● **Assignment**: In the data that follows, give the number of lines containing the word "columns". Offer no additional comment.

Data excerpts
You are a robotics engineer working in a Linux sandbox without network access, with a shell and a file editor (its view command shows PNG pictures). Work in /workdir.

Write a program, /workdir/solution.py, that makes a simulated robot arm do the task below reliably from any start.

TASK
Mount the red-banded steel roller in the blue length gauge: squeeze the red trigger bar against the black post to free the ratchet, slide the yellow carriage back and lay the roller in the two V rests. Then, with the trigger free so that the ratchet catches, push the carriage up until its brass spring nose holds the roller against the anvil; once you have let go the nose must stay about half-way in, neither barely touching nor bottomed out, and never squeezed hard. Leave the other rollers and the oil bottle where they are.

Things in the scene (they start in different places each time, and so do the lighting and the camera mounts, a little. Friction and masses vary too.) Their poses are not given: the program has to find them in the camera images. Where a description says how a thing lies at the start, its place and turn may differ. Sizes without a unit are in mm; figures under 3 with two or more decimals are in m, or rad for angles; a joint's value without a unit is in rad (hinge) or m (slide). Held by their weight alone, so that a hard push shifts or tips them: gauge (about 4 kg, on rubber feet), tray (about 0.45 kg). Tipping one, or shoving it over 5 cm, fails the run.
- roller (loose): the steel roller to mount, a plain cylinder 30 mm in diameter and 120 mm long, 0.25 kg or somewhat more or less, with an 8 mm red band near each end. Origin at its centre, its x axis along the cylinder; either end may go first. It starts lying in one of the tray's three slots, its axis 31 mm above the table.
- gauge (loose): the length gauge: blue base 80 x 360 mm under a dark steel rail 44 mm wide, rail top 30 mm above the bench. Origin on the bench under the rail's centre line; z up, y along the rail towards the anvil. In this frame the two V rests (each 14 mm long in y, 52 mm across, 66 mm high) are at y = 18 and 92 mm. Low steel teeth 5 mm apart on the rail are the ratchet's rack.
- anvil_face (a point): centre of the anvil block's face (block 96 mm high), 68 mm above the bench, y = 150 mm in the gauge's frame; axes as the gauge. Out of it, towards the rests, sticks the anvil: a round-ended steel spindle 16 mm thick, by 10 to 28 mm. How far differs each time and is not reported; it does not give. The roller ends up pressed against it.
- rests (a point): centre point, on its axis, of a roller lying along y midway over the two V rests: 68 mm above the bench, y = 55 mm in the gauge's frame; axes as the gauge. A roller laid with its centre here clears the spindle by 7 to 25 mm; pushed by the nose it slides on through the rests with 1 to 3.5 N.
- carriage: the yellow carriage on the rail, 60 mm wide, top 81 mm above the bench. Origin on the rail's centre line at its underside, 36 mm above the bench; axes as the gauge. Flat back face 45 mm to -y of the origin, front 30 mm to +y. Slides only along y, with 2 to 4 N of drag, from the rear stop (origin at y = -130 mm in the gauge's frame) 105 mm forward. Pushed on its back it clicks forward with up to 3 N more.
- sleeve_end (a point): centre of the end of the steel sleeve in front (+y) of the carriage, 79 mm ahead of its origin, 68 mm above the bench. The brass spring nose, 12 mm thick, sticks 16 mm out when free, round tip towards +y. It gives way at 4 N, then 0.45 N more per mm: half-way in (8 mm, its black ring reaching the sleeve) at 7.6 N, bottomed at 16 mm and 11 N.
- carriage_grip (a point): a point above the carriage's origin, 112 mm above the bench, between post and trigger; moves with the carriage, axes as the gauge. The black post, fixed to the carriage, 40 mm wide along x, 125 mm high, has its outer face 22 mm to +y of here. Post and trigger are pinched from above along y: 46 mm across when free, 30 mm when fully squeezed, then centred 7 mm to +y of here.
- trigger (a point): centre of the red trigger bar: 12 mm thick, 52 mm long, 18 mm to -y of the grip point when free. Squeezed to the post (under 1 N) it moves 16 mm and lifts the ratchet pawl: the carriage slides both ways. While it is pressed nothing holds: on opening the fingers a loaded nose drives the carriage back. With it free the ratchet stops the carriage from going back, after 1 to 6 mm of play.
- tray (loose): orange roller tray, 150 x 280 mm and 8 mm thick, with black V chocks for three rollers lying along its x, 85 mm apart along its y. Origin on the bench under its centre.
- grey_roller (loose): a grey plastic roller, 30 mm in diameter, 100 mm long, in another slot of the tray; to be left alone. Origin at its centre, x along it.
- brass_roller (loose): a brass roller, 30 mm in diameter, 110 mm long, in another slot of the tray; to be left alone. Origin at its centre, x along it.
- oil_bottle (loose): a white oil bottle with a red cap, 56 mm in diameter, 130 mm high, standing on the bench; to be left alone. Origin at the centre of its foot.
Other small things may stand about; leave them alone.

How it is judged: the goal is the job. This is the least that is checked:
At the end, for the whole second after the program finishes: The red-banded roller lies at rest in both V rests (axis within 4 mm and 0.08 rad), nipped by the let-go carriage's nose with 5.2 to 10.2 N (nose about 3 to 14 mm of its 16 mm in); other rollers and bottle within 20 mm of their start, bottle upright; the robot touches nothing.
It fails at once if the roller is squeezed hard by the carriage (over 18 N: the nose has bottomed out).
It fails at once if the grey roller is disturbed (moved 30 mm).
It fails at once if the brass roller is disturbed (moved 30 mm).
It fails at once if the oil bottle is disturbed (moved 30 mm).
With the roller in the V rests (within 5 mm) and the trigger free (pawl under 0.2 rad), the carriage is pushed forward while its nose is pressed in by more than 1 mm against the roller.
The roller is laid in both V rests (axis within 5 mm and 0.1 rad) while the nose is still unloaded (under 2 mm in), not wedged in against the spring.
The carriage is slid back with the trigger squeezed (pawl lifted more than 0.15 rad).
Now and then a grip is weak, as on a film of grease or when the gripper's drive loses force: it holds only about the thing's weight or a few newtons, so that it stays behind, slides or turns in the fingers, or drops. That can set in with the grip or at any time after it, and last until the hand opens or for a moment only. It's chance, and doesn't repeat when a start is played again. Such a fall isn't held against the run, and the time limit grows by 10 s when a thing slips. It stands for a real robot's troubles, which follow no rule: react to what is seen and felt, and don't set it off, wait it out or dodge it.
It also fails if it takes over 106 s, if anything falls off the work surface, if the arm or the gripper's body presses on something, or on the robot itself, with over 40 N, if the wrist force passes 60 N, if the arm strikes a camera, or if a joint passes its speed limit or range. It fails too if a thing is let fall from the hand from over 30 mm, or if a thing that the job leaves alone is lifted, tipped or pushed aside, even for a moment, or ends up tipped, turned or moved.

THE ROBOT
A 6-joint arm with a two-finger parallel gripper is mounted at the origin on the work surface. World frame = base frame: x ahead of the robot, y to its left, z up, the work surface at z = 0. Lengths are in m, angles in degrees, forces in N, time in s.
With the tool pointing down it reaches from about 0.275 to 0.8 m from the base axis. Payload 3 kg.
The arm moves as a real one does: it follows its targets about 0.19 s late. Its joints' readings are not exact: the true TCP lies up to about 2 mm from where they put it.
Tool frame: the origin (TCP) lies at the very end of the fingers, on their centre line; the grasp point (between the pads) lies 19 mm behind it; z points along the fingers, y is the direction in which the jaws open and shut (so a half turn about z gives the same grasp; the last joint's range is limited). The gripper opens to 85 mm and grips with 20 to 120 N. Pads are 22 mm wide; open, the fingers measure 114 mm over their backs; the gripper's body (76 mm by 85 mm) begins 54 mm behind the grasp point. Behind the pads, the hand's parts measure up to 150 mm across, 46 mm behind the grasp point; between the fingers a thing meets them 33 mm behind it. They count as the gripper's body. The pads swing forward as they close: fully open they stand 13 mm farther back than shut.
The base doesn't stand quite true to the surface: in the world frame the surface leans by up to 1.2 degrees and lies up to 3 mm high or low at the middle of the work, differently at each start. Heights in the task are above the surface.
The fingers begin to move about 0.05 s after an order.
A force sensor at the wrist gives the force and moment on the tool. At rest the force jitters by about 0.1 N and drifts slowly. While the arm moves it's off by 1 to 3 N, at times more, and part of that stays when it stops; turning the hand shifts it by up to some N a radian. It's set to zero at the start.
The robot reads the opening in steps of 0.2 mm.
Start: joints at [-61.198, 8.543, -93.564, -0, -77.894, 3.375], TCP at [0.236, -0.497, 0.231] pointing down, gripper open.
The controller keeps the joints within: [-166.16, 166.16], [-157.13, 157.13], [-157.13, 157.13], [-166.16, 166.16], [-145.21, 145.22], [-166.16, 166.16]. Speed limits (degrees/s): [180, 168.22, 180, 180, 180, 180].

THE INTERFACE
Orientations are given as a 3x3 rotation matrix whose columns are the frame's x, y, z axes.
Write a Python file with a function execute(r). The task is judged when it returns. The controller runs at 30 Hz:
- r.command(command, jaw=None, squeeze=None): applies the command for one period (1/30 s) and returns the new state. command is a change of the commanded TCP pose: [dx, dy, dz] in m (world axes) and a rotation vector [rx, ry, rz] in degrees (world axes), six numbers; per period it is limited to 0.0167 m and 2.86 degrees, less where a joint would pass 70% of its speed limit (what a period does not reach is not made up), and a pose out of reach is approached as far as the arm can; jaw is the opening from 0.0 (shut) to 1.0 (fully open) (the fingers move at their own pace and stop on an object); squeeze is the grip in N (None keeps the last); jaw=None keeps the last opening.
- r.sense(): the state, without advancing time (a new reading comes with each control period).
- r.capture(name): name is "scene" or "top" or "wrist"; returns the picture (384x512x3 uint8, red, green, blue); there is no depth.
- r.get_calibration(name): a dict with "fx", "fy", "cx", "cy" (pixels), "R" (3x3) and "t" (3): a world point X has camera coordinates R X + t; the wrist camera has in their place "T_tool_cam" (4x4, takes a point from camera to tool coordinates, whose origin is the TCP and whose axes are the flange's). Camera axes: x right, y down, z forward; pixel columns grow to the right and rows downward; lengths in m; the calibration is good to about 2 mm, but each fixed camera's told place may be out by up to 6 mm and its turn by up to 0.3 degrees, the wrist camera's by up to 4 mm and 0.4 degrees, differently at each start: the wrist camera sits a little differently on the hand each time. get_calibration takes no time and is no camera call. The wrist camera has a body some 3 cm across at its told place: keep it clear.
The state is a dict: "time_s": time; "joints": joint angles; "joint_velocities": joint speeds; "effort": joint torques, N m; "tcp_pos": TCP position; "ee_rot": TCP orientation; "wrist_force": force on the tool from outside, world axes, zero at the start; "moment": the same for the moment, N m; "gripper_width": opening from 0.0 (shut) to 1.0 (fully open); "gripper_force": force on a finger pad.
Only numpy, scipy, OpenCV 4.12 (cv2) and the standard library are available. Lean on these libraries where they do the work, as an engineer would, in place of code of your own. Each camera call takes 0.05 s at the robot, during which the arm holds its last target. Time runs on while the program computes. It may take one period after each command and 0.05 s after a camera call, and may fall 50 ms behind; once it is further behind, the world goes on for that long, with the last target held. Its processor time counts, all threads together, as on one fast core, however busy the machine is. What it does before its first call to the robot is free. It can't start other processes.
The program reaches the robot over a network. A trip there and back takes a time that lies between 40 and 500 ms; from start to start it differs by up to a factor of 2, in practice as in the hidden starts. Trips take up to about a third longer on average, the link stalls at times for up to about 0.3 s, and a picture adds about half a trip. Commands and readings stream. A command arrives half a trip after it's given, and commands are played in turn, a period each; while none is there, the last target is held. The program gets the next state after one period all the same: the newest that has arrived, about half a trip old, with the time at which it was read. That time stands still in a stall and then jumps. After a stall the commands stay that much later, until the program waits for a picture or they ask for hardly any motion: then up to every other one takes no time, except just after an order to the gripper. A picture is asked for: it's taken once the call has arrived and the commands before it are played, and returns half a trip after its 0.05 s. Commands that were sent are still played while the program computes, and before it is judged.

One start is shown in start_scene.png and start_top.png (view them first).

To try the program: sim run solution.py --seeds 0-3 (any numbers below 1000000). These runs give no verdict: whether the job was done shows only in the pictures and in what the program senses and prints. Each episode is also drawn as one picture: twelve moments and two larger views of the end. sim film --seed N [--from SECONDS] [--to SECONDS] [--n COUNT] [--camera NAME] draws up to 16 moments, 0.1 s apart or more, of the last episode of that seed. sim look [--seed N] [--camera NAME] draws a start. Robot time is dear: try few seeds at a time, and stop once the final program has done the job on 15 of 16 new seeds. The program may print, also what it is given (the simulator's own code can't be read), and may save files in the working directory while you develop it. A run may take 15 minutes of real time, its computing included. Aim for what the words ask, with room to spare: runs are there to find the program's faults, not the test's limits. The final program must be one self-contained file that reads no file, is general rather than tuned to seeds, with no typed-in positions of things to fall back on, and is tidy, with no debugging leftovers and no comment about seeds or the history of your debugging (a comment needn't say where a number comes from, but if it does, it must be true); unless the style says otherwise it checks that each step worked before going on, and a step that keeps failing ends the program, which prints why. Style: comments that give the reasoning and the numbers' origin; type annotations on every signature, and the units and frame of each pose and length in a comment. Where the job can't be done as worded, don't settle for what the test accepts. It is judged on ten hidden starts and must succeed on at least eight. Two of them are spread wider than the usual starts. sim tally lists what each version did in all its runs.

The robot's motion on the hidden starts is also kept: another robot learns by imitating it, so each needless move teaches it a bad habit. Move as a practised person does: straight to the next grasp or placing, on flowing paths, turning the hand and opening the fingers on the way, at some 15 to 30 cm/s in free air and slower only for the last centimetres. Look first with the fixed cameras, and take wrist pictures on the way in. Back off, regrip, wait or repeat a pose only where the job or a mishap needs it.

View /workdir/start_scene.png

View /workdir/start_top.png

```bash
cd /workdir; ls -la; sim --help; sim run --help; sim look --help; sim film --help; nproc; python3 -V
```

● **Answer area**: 2